Черне сидел с раскрытым ртом, а когда зашла речь о виноторговле, подлез ближе, втиснулся между бокалами и бутылками, чтобы не упустить ни слова, поскольку упомянутая компания была чревата для городка опасностью взрыва.
Снова перенапрягшись, Асканий погрузился в натуральный сон: пьян он больше не был, потому что уже часа два не притрагивался к спиртному. Во сне лицо его опять изменилось, с него спала маска, и не утративший наблюдательности прокурор принялся рассматривать его.
– Хотел бы я знать, как этот человек начинал, кем он был раньше, чего достиг и не отбывает ли теперь наказания. Взгляните на его волосатые руки, такие руки бывают у игроков в карты…
– Негоже копаться в прошлом, – прервал его Либоц, который, при всей своей мягкости, обладал твердым характером, – всякому человеку приходится страдать за свои поступки, и когда он выстрадал положенное, то подлежит прощению. А уж слабости друзей и вовсе следует прикрывать, ведь Асканий наш друг, который протянул нам руку в трудную минуту…
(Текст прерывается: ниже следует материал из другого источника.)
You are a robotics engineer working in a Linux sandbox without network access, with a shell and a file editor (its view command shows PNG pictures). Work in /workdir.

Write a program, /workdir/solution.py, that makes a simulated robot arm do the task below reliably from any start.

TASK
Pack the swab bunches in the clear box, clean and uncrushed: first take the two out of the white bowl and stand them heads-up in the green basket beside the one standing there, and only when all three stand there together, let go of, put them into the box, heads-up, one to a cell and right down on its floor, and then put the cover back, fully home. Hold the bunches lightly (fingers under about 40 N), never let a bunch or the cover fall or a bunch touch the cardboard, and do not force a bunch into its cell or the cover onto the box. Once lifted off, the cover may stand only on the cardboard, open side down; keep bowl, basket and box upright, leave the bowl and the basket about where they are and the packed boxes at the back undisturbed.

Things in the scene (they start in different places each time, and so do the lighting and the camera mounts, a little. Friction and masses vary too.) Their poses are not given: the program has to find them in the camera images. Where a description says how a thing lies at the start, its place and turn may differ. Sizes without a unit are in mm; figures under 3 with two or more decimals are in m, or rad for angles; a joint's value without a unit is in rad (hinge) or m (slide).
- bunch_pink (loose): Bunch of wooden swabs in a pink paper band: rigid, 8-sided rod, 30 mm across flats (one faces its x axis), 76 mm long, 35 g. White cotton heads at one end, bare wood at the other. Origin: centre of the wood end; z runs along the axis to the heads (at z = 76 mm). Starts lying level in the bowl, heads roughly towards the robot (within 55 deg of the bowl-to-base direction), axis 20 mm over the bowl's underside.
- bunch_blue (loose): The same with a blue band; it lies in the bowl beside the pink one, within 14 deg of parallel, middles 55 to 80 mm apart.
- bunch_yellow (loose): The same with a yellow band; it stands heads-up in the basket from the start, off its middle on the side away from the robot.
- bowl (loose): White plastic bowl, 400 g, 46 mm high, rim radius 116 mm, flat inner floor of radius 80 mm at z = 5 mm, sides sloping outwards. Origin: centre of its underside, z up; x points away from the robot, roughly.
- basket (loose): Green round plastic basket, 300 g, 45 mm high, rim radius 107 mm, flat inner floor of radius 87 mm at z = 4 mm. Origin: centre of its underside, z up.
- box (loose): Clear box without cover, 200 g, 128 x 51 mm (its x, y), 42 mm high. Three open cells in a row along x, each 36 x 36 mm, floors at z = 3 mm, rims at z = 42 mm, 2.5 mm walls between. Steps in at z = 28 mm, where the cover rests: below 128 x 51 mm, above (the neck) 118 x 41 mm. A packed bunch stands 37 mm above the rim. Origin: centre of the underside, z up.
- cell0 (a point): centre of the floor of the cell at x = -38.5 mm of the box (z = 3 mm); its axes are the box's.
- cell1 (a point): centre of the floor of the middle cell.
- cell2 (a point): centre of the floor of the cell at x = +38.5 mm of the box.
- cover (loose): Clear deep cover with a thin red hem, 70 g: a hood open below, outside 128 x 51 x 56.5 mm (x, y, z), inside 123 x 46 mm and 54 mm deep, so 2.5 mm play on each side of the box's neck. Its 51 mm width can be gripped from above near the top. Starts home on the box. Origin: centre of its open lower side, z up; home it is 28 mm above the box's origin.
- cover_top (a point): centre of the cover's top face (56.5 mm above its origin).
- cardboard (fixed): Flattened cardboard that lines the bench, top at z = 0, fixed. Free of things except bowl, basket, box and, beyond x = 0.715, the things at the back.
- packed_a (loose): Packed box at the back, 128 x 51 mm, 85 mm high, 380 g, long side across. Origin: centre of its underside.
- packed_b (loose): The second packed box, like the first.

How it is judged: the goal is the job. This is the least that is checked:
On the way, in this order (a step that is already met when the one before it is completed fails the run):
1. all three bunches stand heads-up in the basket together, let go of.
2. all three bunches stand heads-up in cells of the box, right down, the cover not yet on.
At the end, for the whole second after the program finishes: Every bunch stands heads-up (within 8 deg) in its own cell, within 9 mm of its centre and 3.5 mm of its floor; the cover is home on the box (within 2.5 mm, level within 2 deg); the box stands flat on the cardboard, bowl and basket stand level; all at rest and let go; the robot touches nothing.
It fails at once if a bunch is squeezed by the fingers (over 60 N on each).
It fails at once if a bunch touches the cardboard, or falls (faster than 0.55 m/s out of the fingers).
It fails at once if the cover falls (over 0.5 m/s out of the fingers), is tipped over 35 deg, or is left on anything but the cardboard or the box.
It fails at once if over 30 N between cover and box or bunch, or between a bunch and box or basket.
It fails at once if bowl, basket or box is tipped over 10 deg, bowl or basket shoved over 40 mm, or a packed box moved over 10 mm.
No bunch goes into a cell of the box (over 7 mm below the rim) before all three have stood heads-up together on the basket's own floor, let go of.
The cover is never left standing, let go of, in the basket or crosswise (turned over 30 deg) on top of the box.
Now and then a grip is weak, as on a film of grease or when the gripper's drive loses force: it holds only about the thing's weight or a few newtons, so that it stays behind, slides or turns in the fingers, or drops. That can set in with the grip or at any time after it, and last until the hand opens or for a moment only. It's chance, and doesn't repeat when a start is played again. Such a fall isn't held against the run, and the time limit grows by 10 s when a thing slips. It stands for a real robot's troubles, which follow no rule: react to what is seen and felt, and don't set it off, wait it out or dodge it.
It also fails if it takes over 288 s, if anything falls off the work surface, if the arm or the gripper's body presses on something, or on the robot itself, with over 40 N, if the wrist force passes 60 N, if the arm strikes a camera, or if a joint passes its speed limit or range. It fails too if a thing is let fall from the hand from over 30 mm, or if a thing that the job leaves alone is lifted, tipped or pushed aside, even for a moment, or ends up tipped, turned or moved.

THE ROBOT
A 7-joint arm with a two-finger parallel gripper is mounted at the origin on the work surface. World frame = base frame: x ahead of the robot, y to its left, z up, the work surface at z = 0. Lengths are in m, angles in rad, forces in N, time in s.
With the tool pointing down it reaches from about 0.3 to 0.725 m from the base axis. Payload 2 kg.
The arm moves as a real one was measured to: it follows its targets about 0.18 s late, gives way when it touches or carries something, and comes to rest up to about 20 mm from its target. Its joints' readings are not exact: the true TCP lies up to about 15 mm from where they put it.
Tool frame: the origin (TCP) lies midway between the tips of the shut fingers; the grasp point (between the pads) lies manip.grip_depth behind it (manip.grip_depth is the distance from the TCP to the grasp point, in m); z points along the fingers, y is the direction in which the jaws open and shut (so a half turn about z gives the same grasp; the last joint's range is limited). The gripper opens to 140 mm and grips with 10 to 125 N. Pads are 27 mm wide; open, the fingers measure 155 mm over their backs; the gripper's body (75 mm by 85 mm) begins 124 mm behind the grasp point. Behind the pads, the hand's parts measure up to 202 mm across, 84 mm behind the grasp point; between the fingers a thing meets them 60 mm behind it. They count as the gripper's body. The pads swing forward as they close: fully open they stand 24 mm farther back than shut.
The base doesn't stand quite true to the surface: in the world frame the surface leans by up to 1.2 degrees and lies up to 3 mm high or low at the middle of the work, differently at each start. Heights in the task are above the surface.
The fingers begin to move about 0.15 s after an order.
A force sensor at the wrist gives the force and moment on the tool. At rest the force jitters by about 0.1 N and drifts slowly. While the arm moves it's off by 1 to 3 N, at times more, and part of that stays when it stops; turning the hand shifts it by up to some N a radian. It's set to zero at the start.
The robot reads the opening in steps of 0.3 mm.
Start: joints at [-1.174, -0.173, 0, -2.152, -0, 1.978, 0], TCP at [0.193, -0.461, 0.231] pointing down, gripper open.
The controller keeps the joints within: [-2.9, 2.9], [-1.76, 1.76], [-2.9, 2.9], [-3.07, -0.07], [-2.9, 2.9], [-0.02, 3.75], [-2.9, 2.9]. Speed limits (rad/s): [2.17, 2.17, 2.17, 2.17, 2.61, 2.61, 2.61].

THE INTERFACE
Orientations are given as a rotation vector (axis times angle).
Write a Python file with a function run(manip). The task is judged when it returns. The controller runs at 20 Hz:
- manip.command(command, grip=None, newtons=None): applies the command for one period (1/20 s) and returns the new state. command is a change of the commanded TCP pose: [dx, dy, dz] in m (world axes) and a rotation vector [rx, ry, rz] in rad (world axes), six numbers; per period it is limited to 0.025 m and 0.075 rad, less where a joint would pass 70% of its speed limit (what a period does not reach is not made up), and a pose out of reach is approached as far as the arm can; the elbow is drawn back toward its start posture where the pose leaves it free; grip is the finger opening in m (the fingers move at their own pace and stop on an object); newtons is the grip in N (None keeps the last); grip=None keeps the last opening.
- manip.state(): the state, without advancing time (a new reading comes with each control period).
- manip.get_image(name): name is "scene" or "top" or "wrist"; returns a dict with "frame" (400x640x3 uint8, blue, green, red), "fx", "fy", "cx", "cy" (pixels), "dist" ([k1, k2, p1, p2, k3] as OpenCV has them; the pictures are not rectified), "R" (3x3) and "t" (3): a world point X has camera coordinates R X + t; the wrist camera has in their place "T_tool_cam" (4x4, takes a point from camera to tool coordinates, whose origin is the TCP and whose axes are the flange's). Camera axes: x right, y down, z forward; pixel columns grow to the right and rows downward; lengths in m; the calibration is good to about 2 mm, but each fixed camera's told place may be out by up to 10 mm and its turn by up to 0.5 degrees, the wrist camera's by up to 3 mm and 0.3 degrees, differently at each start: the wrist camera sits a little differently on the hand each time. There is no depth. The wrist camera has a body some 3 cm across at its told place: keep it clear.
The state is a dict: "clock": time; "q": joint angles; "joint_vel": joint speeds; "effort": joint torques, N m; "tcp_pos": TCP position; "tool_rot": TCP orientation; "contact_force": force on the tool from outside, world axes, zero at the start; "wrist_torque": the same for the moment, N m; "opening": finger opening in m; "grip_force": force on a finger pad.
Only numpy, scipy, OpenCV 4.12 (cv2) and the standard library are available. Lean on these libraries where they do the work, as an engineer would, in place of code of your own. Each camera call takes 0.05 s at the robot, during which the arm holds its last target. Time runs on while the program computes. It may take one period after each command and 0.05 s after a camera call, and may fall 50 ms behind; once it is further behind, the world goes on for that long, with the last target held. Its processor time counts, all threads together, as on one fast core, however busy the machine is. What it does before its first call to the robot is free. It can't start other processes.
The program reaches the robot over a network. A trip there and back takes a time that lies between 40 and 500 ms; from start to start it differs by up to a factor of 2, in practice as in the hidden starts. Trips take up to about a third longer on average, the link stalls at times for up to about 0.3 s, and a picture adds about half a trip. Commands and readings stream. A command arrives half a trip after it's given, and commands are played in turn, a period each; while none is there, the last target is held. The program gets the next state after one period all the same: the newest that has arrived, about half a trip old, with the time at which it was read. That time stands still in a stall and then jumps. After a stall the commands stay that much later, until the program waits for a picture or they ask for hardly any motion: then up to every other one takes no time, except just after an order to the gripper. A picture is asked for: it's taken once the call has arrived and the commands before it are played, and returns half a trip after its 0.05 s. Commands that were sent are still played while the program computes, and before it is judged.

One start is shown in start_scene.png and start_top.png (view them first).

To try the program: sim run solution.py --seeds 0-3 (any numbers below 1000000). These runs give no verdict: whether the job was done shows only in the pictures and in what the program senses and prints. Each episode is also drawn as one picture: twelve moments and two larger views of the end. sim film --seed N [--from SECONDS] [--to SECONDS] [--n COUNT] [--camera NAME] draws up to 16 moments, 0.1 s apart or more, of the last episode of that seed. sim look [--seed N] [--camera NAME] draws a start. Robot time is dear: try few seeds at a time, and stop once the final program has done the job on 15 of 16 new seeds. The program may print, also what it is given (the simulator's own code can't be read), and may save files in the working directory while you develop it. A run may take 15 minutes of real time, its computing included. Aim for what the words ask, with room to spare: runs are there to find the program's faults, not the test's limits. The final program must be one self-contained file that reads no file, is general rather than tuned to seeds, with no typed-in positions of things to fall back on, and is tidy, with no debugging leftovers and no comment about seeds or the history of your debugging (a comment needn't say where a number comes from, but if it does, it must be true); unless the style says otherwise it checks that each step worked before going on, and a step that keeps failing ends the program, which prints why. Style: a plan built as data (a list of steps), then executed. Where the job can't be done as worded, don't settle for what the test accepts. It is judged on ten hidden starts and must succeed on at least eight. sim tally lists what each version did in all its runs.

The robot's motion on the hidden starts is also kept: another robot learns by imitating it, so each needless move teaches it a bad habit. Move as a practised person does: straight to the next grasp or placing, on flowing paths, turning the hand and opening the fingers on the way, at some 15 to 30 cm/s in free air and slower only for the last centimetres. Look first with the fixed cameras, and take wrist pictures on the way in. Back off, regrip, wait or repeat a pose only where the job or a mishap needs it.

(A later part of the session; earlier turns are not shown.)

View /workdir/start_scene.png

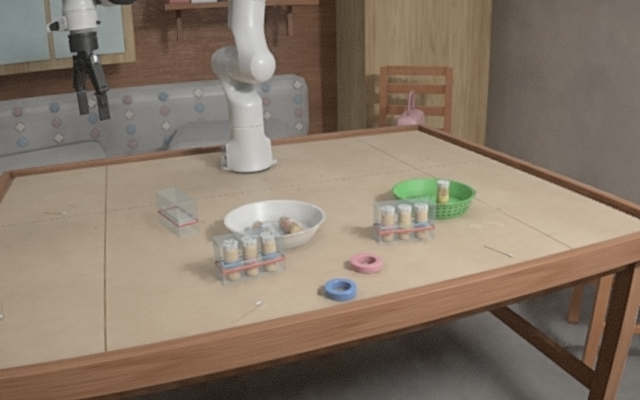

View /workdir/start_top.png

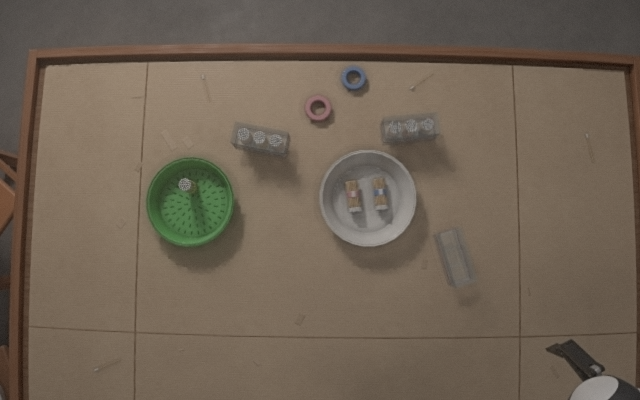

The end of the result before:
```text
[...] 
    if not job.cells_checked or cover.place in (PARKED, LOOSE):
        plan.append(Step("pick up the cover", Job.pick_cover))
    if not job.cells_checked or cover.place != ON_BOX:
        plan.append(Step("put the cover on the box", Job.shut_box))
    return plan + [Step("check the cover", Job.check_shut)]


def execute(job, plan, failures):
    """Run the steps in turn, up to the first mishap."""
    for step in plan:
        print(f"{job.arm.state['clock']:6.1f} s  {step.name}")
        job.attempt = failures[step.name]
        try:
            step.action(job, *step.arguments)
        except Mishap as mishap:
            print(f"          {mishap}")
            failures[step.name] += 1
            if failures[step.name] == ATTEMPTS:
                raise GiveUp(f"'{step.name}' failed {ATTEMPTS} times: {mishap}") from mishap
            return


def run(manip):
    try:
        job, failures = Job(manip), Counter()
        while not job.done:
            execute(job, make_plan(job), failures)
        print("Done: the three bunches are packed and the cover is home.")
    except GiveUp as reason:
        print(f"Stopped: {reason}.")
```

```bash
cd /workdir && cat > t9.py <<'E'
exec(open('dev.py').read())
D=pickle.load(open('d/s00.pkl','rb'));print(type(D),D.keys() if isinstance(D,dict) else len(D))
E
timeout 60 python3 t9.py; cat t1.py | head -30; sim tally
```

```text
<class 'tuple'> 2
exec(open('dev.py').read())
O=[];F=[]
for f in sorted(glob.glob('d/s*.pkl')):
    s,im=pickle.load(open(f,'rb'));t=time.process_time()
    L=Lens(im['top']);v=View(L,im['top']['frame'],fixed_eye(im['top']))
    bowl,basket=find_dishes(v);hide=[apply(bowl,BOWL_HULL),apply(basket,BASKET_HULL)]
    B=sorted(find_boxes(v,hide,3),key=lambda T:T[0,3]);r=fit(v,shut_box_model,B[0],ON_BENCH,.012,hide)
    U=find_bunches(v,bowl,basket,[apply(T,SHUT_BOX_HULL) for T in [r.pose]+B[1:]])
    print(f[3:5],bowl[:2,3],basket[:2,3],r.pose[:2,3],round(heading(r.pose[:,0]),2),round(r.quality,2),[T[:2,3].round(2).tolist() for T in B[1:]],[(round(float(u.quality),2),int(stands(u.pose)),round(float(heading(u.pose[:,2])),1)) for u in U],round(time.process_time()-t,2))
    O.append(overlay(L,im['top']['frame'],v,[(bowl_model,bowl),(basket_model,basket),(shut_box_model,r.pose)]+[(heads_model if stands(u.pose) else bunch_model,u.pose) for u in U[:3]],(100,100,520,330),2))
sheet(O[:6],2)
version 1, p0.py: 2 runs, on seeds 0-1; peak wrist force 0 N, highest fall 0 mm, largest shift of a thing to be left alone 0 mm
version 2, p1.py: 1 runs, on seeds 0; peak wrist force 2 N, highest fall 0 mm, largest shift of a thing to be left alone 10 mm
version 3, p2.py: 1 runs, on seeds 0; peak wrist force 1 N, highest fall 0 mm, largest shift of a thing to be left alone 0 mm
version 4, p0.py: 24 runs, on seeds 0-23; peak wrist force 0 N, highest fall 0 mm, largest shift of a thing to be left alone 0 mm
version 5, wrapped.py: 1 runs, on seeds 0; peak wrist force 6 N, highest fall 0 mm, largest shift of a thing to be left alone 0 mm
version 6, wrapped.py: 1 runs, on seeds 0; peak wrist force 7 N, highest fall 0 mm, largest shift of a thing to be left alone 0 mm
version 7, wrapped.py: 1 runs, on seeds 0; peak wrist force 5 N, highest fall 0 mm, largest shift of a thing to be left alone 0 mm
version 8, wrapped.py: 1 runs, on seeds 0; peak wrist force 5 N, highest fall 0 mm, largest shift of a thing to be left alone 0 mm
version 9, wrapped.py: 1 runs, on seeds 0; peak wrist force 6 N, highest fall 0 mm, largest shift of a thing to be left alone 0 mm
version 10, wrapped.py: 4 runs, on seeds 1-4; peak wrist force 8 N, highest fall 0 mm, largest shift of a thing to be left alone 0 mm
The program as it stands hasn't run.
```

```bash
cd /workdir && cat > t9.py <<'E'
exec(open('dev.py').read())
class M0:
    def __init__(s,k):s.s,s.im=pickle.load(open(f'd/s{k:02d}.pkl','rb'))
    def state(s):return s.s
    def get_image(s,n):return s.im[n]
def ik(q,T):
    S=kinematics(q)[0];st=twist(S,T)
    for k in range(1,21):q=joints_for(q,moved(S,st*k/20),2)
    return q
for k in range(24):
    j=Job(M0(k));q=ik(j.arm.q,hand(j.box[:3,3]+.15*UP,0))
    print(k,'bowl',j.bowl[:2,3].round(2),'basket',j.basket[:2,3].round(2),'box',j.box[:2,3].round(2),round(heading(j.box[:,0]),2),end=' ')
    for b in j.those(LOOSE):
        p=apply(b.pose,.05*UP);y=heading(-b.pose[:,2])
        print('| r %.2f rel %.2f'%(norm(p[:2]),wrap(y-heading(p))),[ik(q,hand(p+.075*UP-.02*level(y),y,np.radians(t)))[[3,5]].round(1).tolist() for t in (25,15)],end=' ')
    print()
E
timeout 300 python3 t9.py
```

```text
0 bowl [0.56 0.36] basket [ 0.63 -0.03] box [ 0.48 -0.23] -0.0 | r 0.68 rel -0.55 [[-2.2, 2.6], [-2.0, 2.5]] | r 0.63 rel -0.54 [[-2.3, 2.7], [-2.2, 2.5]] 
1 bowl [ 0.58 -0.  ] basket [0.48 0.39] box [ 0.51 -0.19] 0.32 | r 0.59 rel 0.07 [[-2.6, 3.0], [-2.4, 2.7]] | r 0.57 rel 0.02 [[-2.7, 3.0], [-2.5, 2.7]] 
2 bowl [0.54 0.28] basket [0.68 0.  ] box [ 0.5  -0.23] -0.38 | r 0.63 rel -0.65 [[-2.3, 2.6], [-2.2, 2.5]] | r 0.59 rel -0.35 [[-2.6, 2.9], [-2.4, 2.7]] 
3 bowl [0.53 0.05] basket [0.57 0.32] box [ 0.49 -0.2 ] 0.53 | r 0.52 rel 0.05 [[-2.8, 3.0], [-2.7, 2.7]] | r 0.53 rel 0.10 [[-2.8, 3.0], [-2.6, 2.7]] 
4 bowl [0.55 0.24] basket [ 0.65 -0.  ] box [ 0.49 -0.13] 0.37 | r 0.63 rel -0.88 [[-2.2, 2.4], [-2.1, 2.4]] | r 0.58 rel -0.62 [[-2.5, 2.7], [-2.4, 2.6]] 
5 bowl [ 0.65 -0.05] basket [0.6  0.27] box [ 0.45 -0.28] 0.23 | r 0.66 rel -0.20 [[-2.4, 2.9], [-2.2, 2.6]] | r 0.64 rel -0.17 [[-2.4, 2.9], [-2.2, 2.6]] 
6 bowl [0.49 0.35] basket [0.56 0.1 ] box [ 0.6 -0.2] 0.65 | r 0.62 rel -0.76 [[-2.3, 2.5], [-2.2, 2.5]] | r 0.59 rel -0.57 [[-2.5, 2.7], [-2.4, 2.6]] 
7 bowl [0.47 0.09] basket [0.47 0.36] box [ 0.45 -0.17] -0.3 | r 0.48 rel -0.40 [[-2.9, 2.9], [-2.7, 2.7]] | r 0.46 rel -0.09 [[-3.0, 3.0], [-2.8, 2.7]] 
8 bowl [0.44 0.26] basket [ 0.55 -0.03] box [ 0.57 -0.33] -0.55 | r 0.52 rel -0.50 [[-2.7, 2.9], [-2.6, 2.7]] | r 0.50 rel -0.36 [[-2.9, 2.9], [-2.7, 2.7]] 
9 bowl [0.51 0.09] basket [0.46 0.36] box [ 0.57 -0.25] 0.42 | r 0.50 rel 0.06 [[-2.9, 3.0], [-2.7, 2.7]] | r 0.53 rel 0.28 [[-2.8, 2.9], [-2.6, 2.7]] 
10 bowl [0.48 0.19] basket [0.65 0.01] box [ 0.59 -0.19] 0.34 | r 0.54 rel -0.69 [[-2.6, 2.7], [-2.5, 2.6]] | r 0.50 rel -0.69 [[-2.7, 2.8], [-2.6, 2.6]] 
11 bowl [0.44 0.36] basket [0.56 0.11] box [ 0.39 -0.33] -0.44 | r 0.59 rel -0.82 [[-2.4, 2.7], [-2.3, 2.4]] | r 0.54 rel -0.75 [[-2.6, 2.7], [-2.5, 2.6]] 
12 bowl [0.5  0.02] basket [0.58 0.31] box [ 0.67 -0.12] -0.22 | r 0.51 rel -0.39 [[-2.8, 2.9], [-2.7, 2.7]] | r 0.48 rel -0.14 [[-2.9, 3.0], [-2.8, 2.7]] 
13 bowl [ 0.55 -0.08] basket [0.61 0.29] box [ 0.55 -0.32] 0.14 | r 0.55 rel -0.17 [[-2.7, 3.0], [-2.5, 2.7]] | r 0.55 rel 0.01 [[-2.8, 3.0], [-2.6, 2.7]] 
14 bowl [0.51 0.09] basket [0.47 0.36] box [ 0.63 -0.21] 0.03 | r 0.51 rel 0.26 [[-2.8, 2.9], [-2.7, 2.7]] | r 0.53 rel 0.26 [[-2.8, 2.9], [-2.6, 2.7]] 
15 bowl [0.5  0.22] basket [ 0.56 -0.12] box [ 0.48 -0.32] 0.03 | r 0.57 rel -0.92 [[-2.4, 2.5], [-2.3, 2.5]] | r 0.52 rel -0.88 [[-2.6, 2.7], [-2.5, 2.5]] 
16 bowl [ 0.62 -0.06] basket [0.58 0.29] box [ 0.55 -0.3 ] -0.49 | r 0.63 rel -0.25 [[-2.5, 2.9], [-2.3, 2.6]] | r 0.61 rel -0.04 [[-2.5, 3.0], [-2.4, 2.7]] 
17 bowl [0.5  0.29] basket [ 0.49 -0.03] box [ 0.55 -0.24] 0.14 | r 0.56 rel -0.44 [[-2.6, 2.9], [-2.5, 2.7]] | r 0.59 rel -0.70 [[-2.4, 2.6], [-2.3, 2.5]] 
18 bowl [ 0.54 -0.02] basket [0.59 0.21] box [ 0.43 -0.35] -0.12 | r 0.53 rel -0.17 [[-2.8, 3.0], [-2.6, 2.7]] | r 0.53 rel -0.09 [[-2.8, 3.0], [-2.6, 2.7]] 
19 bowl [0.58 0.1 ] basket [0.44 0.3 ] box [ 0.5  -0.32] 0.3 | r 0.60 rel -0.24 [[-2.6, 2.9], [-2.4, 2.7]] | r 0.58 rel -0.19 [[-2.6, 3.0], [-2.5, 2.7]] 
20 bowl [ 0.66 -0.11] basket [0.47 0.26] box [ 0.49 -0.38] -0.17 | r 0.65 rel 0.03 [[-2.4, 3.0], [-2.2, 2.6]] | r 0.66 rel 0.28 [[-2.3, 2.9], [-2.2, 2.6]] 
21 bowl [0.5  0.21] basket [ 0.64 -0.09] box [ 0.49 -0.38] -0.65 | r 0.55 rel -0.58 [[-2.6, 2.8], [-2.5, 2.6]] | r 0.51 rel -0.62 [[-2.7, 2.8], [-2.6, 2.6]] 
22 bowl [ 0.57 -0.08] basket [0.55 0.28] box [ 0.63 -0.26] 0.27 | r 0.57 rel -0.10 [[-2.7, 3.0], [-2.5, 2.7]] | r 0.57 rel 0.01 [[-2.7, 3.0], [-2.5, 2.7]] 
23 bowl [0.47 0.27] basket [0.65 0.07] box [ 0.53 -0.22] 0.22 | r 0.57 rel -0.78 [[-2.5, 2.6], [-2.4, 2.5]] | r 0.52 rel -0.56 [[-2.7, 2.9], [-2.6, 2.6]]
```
– И теперь требует воздаяния с процентами!
– Конечно, долги надо отдавать…
Черне тоже обрел новое лицо – лицо убийцы, Либоц же сохранил свое прежнее.
Чуть погодя отоспавшийся трактирщик пробудился, однако не узнал собственных гостей; осоловевший не от спиртного, а ото сна, он обратился к прокурору, как если бы тот был симпатичным ему незнакомцем.
– Вместо того чтобы сидеть здесь, мистер Честер, вам надо пойти в докеры. Судя по вашему прошлому, регулярная работа в Бруклинском порту помогла бы вам снова встать на ноги.
– Он был в Америке, – шепотом произнес Черне.
Асканий между тем продолжал говорить с английским акцентом, отвечая на возражения мистера Честера, которые слышал один он.
– Девушка, сами знаете, погибла, но я тут не виноват, ничуть не виноват! Обстоятельства вроде бы указывают на меня, однако суд вынес оправдательное решение, оно и теперь хранится в шифоньерке…
Чтобы спасти друга, Либоц предпринял дерзкий шаг – дерзкий для него, человека робкого. Он нажал кнопку звонка, и через несколько минут появилась заспанная Карин: было уже два часа ночи.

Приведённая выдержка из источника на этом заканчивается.